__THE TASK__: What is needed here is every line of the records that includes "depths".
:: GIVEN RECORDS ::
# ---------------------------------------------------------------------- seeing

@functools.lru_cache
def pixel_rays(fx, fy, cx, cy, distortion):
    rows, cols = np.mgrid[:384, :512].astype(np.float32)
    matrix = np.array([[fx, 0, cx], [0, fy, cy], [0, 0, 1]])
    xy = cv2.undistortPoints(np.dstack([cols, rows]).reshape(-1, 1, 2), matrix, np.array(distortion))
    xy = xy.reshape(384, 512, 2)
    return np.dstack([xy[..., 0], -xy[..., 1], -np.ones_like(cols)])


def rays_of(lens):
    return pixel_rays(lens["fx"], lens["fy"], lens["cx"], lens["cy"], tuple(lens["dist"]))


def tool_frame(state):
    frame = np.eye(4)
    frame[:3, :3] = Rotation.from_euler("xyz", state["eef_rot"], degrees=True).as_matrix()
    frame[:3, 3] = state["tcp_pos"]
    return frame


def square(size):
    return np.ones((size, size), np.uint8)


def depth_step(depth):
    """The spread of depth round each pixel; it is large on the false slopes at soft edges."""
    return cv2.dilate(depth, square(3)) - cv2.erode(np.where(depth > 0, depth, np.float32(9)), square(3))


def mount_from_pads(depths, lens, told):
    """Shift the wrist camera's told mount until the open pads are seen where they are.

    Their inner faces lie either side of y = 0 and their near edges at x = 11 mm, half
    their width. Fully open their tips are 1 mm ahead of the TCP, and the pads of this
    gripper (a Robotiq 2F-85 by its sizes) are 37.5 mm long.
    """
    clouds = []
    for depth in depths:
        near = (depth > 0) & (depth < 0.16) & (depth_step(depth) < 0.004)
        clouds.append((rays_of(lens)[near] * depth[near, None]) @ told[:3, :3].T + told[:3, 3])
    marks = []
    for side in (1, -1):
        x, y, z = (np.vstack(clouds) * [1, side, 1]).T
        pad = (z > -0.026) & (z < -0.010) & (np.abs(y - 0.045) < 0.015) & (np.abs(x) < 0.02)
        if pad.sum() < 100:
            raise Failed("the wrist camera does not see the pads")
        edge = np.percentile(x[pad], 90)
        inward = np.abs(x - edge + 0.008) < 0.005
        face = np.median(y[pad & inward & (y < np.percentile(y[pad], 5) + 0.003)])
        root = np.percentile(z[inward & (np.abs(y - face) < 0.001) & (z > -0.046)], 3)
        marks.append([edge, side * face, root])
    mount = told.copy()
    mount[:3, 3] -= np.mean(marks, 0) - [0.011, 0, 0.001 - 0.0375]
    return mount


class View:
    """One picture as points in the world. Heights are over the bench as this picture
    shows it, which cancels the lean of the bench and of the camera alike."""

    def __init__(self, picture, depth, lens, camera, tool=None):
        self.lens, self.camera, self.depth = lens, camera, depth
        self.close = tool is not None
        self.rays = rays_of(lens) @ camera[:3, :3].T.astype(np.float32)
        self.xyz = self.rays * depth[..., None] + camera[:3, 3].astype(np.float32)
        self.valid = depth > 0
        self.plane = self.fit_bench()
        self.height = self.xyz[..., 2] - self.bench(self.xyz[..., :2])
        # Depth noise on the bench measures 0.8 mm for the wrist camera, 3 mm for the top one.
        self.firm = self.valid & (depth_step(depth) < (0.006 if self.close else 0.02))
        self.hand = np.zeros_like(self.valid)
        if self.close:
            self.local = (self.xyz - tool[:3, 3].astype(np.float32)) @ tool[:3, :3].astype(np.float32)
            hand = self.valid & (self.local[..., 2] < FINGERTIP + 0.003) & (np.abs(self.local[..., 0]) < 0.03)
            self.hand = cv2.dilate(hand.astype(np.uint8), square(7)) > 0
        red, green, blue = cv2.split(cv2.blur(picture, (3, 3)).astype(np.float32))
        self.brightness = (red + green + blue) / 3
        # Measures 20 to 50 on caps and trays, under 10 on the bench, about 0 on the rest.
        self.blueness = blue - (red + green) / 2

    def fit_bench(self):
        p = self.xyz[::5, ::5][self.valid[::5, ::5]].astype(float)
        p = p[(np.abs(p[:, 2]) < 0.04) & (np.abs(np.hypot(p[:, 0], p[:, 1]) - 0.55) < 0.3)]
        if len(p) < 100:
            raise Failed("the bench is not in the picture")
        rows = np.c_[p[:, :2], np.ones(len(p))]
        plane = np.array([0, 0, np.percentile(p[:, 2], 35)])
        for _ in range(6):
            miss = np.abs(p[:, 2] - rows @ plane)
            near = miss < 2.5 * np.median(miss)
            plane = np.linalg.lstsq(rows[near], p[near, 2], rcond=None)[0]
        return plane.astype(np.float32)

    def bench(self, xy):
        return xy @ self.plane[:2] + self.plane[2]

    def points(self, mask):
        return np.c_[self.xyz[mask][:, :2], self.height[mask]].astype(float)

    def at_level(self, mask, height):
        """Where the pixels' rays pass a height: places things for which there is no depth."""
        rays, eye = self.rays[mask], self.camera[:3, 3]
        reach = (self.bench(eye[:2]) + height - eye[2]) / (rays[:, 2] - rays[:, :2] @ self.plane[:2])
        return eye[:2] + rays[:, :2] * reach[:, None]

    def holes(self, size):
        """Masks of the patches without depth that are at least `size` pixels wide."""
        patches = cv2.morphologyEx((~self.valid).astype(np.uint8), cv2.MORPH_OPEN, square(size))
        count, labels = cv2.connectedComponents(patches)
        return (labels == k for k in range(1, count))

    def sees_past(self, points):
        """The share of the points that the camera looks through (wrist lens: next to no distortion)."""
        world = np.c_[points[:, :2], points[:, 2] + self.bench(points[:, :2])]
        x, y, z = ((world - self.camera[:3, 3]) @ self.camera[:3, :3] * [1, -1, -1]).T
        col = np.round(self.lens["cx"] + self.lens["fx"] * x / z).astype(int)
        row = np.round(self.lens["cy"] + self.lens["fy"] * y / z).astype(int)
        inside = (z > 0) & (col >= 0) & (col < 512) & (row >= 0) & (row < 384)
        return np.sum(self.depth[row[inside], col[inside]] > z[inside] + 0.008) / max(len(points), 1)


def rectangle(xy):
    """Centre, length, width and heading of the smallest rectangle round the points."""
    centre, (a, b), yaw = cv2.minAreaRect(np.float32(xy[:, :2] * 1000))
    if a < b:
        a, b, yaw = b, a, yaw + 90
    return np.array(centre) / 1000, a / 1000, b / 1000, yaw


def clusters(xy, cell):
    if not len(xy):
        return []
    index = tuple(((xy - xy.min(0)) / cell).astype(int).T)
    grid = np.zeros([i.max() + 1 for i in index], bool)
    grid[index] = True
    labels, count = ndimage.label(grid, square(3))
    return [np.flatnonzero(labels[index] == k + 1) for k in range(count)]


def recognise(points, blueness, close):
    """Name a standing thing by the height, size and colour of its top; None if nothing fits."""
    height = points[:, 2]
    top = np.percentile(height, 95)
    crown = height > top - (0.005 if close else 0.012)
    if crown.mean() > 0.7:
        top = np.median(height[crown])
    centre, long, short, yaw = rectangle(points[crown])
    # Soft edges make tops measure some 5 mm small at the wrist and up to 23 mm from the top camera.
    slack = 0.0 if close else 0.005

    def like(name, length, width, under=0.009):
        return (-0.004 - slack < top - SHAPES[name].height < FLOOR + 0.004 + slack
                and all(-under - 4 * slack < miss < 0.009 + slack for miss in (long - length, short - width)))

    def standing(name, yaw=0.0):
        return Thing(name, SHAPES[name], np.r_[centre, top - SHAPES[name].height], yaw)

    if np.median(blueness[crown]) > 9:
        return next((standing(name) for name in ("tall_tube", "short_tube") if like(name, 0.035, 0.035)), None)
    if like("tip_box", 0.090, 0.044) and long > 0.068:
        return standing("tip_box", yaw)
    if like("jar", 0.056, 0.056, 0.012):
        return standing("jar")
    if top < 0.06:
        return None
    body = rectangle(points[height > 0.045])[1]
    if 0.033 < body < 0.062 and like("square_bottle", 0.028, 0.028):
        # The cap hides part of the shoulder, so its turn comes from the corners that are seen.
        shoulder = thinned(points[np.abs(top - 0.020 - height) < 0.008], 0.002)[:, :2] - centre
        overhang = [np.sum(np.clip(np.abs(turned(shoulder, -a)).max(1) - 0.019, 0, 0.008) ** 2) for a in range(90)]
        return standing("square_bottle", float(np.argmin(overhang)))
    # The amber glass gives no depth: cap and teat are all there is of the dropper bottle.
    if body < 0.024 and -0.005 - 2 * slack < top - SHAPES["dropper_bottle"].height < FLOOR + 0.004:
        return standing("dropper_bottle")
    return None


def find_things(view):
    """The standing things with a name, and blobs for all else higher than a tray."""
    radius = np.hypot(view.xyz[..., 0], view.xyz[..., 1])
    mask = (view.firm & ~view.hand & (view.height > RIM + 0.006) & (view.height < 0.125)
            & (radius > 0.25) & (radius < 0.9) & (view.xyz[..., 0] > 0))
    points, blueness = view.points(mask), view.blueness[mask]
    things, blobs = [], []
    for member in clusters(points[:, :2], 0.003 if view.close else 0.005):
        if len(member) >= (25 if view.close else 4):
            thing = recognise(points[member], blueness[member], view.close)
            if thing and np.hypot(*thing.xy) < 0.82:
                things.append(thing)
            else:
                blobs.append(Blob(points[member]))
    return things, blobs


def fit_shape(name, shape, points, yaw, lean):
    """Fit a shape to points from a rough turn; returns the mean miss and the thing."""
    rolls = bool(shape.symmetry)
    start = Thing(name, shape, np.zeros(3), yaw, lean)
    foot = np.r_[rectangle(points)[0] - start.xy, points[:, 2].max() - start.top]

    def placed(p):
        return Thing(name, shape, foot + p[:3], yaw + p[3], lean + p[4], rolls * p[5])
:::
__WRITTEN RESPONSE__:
def mount_from_pads(depths, lens, told):
    for depth in depths:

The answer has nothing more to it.